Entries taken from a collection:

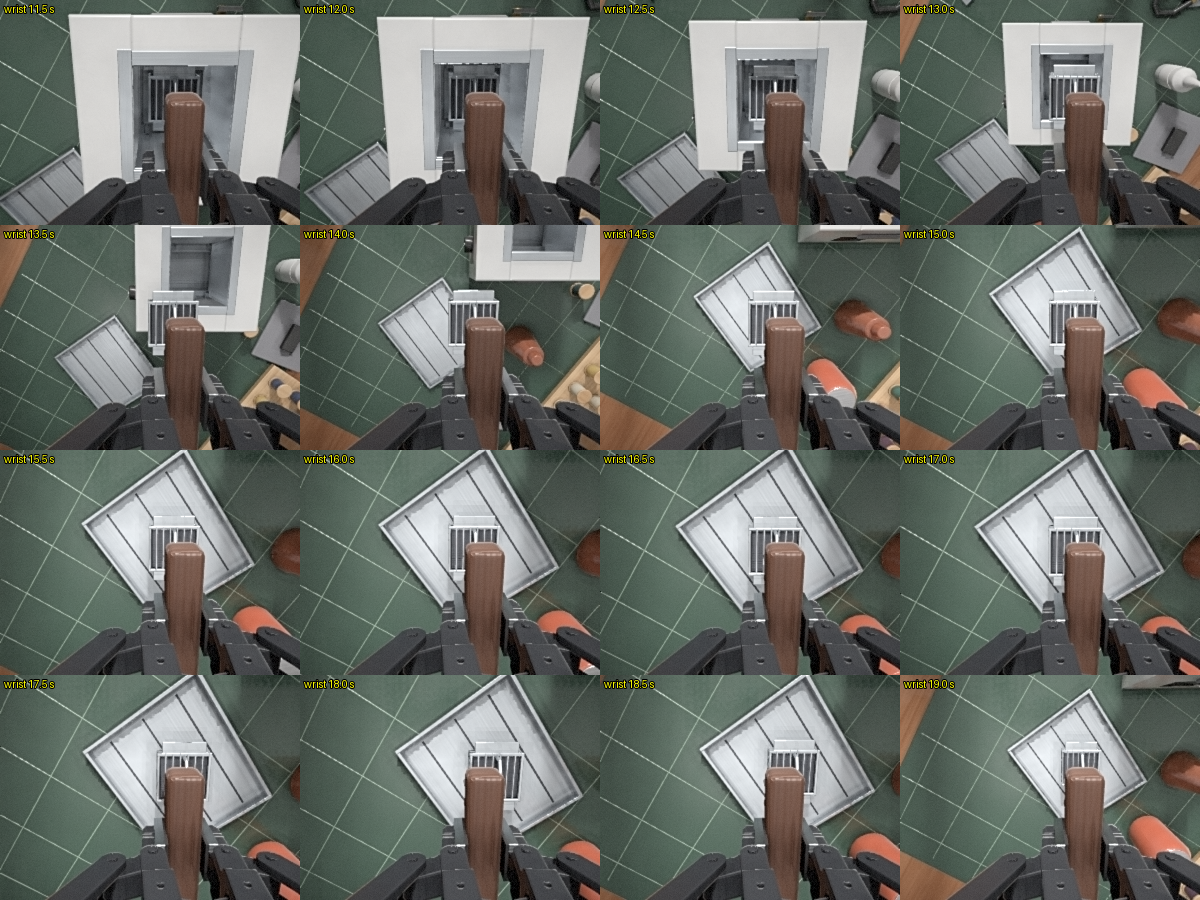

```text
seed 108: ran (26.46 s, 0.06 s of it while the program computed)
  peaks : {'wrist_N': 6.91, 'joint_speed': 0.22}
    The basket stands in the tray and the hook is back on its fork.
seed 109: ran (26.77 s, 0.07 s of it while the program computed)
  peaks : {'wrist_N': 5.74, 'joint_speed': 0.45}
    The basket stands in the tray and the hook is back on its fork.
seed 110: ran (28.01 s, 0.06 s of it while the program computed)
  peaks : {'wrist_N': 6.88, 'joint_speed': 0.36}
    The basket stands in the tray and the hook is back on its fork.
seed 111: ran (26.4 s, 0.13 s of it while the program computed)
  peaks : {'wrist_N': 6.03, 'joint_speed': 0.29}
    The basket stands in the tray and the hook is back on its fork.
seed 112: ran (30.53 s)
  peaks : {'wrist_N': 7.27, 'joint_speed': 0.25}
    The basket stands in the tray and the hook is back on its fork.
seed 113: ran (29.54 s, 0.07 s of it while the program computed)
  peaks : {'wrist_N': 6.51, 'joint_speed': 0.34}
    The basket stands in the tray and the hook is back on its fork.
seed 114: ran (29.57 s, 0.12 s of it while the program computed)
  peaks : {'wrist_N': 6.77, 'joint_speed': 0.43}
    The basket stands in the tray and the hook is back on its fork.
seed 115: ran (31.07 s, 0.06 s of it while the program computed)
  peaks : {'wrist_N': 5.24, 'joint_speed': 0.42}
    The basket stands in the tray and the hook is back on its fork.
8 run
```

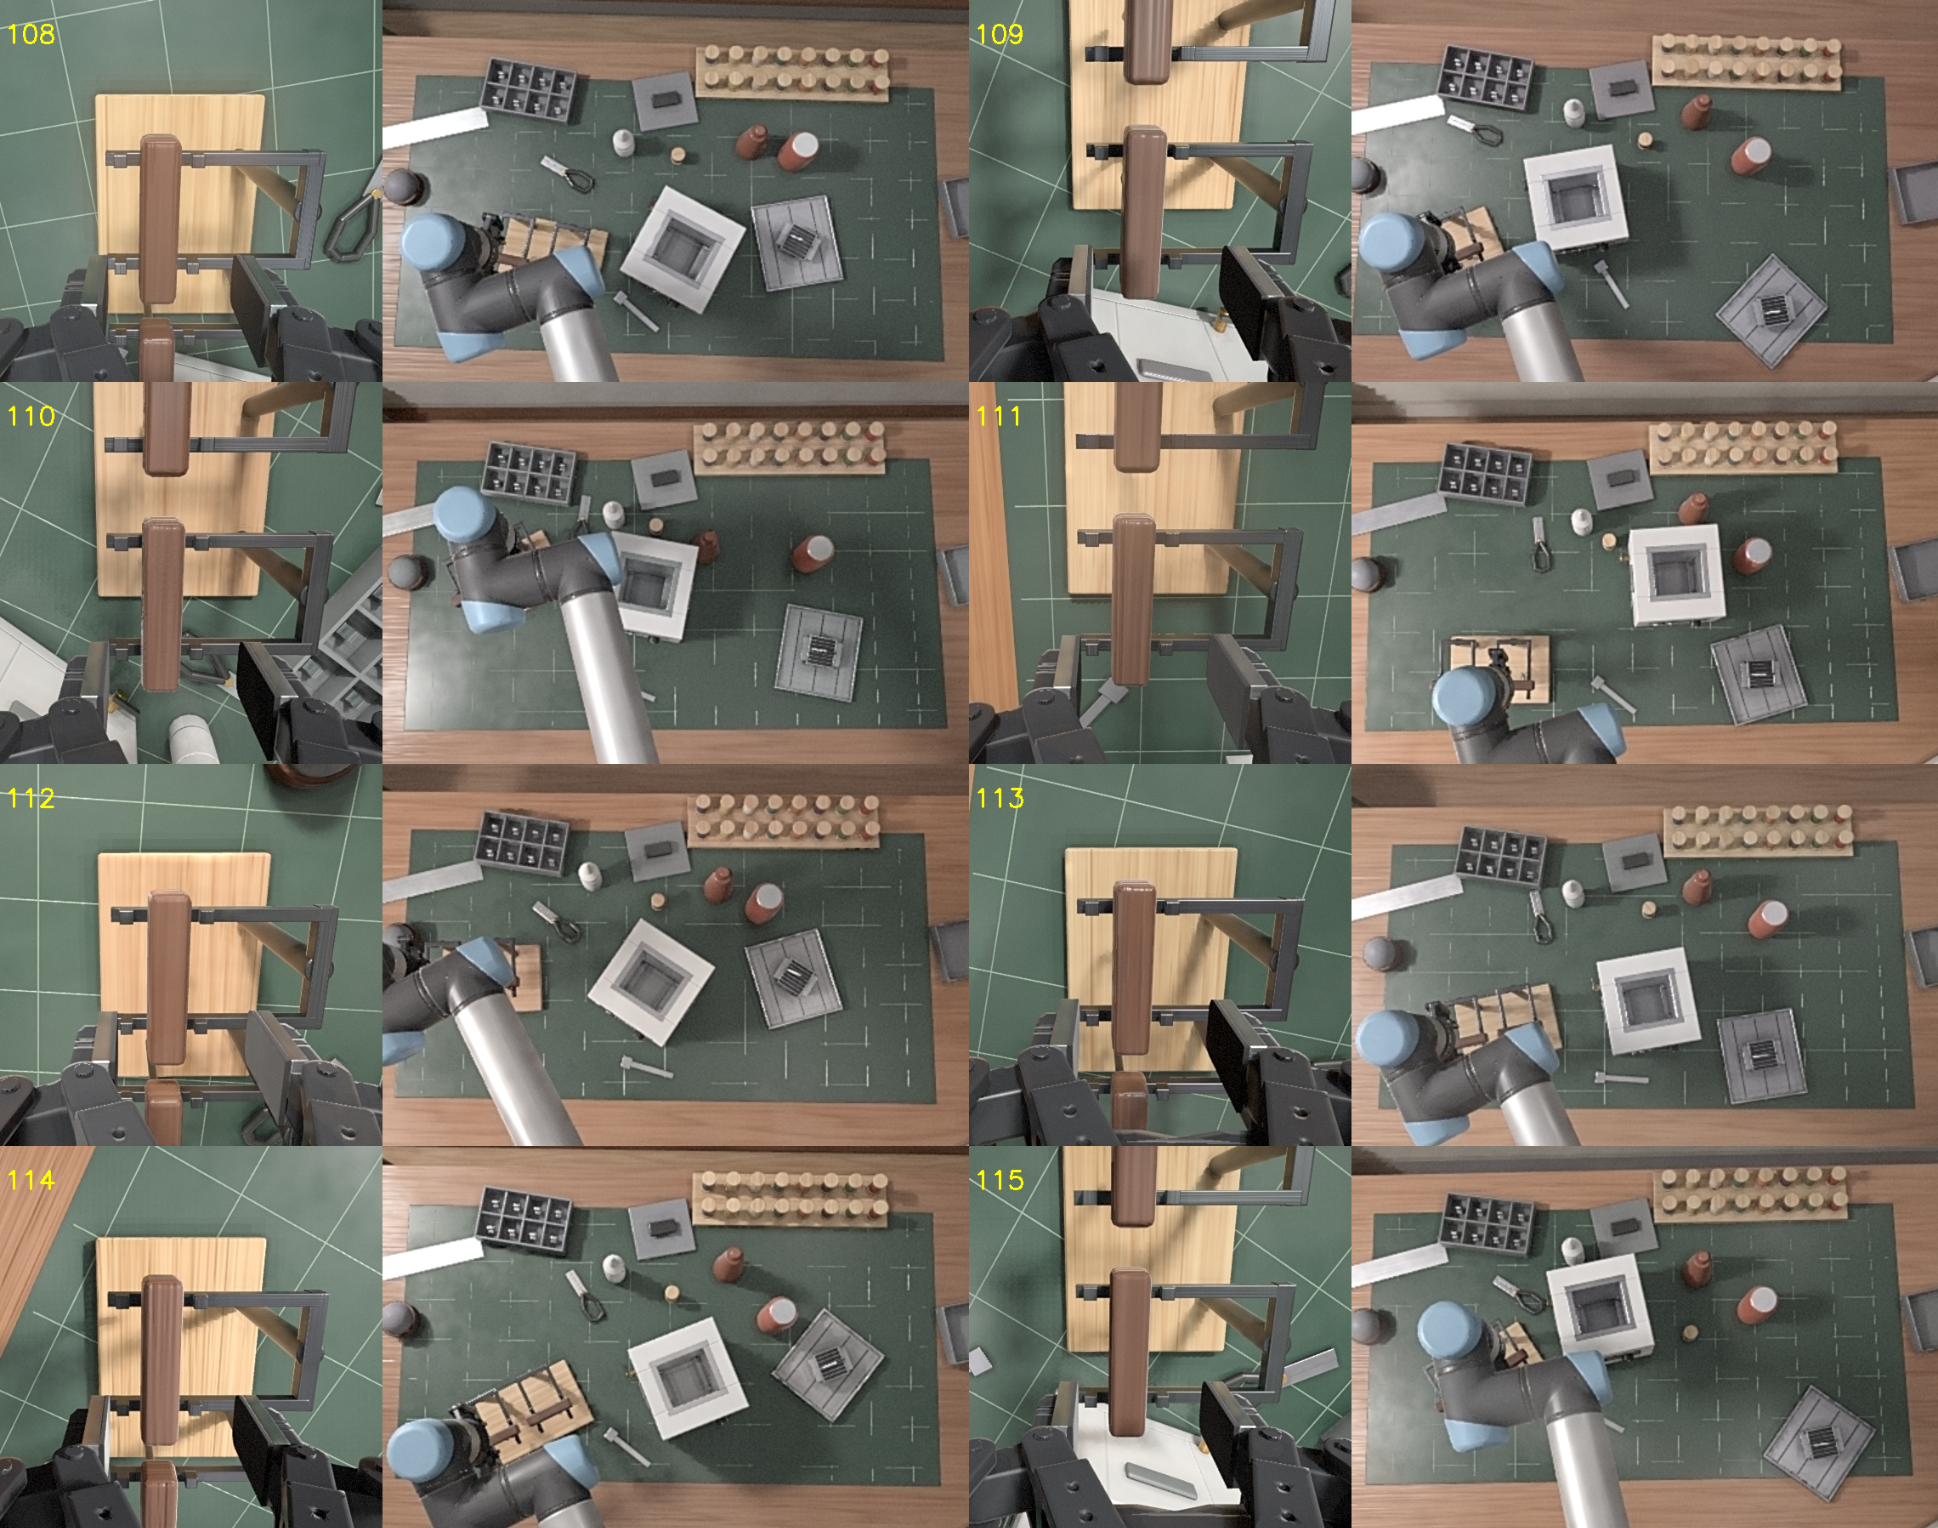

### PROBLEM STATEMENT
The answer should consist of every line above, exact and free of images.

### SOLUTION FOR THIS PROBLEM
```text
seed 108: ran (26.46 s, 0.06 s of it while the program computed)
  peaks : {'wrist_N': 6.91, 'joint_speed': 0.22}
    The basket stands in the tray and the hook is back on its fork.
seed 109: ran (26.77 s, 0.07 s of it while the program computed)
  peaks : {'wrist_N': 5.74, 'joint_speed': 0.45}
    The basket stands in the tray and the hook is back on its fork.
seed 110: ran (28.01 s, 0.06 s of it while the program computed)
  peaks : {'wrist_N': 6.88, 'joint_speed': 0.36}
    The basket stands in the tray and the hook is back on its fork.
seed 111: ran (26.4 s, 0.13 s of it while the program computed)
  peaks : {'wrist_N': 6.03, 'joint_speed': 0.29}
    The basket stands in the tray and the hook is back on its fork.
seed 112: ran (30.53 s)
  peaks : {'wrist_N': 7.27, 'joint_speed': 0.25}
    The basket stands in the tray and the hook is back on its fork.
seed 113: ran (29.54 s, 0.07 s of it while the program computed)
  peaks : {'wrist_N': 6.51, 'joint_speed': 0.34}
    The basket stands in the tray and the hook is back on its fork.
seed 114: ran (29.57 s, 0.12 s of it while the program computed)
  peaks : {'wrist_N': 6.77, 'joint_speed': 0.43}
    The basket stands in the tray and the hook is back on its fork.
seed 115: ran (31.07 s, 0.06 s of it while the program computed)
  peaks : {'wrist_N': 5.24, 'joint_speed': 0.42}
    The basket stands in the tray and the hook is back on its fork.
8 run
```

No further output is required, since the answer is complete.